This study is not yet open for participant recruitment.
Verified October 2017 by NeuroVia, Inc.
Sponsor:
ClinicalTrials.gov Identifier:
NCT03196765
First Posted: June 23, 2017
Last Update Posted: October 18, 2017
The safety and scientific validity of this study is the responsibility of the study sponsor and investigators. Listing a study does not mean it has been evaluated by the U.S. Federal Government. Know the risks and potential benefits of clinical studies and talk to your health care provider before participating. Read our disclaimer for details.
Information provided by (Responsible Party):
NeuroVia, Inc.
  Purpose
This is a phase I/II, open label dose escalation study of multiple dose levels of NV1205 with a long-term treatment phase.

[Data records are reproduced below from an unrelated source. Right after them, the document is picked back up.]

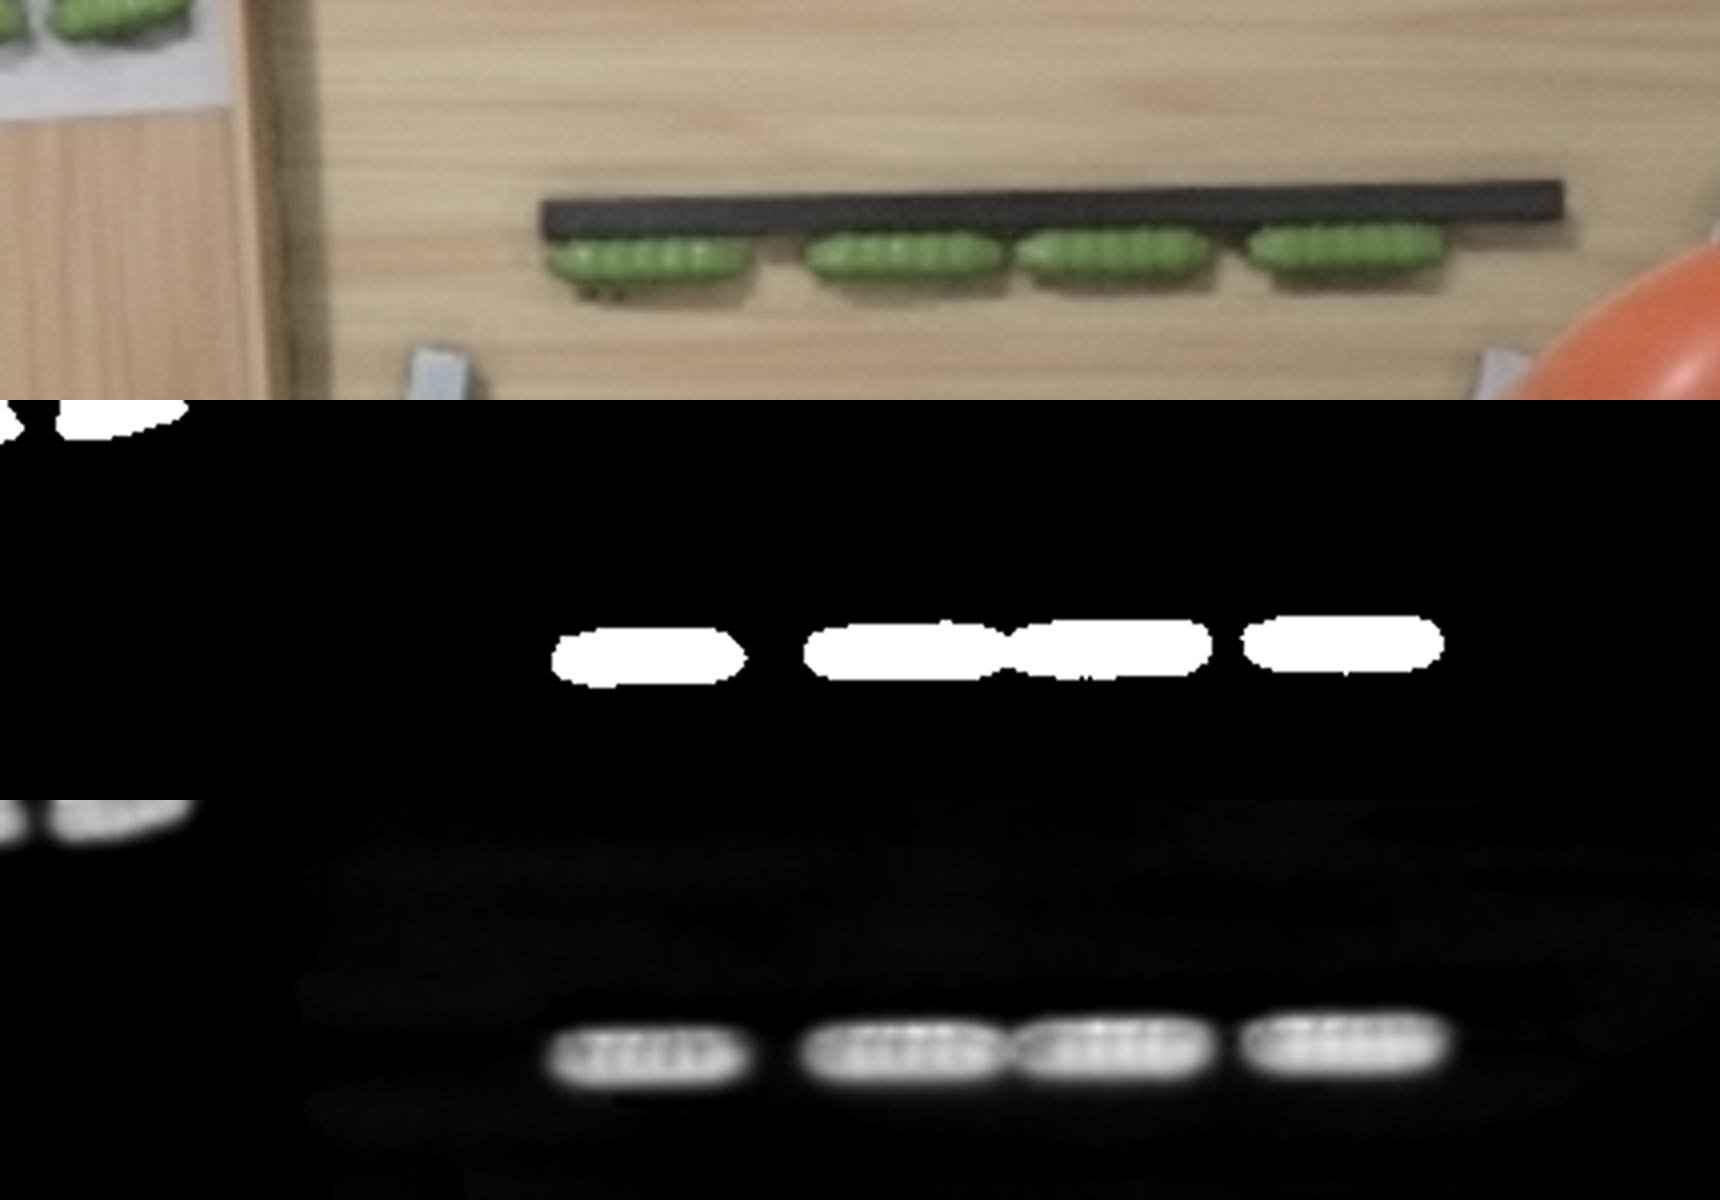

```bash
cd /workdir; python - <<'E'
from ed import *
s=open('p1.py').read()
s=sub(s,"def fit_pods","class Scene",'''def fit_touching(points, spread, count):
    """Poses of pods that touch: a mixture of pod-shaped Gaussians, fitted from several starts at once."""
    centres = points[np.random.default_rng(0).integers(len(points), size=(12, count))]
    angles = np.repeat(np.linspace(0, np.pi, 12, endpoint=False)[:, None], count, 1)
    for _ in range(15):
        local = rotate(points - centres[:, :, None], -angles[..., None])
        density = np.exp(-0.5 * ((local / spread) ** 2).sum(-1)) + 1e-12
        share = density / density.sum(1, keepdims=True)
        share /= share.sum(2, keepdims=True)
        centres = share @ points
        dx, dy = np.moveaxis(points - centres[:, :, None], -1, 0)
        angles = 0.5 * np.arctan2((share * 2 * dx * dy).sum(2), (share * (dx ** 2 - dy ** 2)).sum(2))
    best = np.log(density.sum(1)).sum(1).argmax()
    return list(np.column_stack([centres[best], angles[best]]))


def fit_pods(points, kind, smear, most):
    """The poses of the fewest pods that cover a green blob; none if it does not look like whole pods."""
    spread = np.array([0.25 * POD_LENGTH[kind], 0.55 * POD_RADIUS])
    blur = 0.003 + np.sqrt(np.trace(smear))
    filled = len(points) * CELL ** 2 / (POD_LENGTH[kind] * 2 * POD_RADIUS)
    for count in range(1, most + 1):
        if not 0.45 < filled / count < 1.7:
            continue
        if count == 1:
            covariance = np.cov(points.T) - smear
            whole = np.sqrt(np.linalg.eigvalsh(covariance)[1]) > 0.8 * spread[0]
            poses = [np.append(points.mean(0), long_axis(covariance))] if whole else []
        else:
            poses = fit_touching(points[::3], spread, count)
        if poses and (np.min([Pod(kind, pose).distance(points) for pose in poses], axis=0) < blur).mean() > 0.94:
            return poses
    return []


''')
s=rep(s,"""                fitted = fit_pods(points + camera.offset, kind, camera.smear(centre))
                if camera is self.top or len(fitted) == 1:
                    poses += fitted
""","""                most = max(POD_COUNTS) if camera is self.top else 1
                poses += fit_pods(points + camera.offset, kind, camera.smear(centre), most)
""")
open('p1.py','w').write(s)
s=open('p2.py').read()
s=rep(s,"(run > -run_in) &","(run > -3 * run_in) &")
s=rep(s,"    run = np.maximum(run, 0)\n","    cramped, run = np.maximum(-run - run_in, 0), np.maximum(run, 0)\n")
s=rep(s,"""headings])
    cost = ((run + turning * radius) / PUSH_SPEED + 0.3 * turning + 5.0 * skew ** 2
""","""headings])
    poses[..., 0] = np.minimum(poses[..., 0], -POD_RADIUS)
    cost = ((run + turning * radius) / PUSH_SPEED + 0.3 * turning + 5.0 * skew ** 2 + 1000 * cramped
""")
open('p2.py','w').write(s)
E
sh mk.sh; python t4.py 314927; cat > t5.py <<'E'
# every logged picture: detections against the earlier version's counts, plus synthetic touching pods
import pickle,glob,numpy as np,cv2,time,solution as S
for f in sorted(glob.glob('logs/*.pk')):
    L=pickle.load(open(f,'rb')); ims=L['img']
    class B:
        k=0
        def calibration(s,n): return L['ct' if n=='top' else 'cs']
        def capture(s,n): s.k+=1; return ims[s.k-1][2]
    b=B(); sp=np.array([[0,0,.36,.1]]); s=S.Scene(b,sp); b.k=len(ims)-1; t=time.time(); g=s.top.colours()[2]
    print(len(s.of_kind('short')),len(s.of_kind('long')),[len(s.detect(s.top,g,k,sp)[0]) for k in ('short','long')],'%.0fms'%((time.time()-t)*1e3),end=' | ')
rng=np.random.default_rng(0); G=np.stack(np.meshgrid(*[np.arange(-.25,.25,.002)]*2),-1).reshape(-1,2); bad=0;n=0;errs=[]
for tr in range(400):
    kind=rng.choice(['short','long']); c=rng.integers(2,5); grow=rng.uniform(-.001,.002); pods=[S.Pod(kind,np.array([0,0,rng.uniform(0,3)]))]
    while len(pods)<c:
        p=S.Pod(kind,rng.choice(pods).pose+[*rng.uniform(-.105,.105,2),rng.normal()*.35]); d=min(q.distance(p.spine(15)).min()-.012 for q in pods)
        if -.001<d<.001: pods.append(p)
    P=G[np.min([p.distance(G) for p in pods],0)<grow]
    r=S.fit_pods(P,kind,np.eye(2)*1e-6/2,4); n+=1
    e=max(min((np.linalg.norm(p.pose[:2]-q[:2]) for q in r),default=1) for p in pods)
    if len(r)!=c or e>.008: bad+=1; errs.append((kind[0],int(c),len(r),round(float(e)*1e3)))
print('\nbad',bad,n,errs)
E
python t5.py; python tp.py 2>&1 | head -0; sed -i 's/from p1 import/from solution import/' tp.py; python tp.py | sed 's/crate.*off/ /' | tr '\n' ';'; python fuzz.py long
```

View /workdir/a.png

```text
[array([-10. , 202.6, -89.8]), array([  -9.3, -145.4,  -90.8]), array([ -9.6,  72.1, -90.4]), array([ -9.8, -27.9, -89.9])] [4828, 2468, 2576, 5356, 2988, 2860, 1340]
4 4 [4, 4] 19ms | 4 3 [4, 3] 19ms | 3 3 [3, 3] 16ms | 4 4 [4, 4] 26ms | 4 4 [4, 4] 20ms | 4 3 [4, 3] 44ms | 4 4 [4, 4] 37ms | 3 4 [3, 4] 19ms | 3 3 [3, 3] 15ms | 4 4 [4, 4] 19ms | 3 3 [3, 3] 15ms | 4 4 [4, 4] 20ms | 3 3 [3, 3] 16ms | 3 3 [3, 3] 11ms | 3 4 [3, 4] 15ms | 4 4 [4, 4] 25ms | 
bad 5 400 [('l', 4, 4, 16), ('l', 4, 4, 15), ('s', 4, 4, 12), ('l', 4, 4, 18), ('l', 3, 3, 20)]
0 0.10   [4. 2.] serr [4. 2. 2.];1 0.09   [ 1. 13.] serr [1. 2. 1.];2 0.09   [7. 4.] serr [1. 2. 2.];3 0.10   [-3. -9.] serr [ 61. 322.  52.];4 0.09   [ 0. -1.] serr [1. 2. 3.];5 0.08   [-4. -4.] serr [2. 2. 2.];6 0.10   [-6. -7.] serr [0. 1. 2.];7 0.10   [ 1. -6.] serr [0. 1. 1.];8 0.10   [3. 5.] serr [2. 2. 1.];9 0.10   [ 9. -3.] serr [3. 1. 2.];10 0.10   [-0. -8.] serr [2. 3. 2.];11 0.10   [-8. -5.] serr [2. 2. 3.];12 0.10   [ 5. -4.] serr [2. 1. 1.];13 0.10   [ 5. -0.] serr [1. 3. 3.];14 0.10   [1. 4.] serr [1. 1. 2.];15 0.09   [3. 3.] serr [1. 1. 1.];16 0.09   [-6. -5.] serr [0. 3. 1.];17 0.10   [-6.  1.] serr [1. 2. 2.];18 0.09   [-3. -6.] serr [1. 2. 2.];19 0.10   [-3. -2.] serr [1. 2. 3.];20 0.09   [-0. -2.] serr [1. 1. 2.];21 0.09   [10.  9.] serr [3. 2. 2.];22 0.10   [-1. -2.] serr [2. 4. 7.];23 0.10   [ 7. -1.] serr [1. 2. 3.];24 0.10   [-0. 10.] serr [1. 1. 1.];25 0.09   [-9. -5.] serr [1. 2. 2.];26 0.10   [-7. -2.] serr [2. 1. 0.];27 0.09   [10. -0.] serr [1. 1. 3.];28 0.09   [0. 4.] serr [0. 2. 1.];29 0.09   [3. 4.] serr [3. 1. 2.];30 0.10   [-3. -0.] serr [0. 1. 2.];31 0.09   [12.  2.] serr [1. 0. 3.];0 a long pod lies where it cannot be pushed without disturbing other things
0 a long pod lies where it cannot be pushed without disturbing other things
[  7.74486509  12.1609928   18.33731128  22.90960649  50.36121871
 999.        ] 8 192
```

Condition Intervention Phase
X-Linked Adrenoleukodystrophy Drug: Sobetirome Phase 1 Phase 2

Study Type: Interventional
Study Design: Intervention Model: Sequential Assignment
Intervention Model Description:
Sequential dose escalation
Masking: None (Open Label)
Primary Purpose: Treatment
Official Title: Phase I/II, Open-Label, Dose Escalation Study of the Safety, Pharmacokinetics and Pharmacodynamics of NV1205 in Pediatric Male Subjects With Childhood Cerebral Adrenoleukodystrophy (CCALD)

Resource links provided by NLM:


Further study details as provided by NeuroVia, Inc.:

Primary Outcome Measures:
  • Number of participants with treatment-related adverse events as assessed by CTCAE v4.0 [ Time Frame: 2 years ]
    Adverse events


Secondary Outcome Measures:
  • Area under the curve concentration of NV1205 in plasma [ Time Frame: 12 weeks ]
    A sparse sampling approach will be utilized to estimate a 24-hr area under the curve of NV1205 plasma concentration


Other Outcome Measures:
  • Loes score [ Time Frame: 2 years ]
    Percent change from baseline in brain lesions assessed as Loes score will be calculated


Estimated Enrollment: 25
Anticipated Study Start Date: November 1, 2017
Estimated Study Completion Date: December 1, 2020
Estimated Primary Completion Date: December 1, 2020 (Final data collection date for primary outcome measure)
Intervention Details:
    Drug: Sobetirome
    Once a day oral dose of the study drug
    Other Name: NV1205
Detailed Description:

This study is to evaluate the safety, pharmacokinetics, and efficacy of NV1205 in pediatric patients diagnosed with childhood cerebral adrenoleukodystrophy (CCALD).

The study consists of:

  • Screening period: within 30 days of first dose
  • Main treatment period of 12 weeks (Part 1- from Screening to Week 12)
  • Long Term Treatment (LTT) period (Part 2- Week 13 through Week 96)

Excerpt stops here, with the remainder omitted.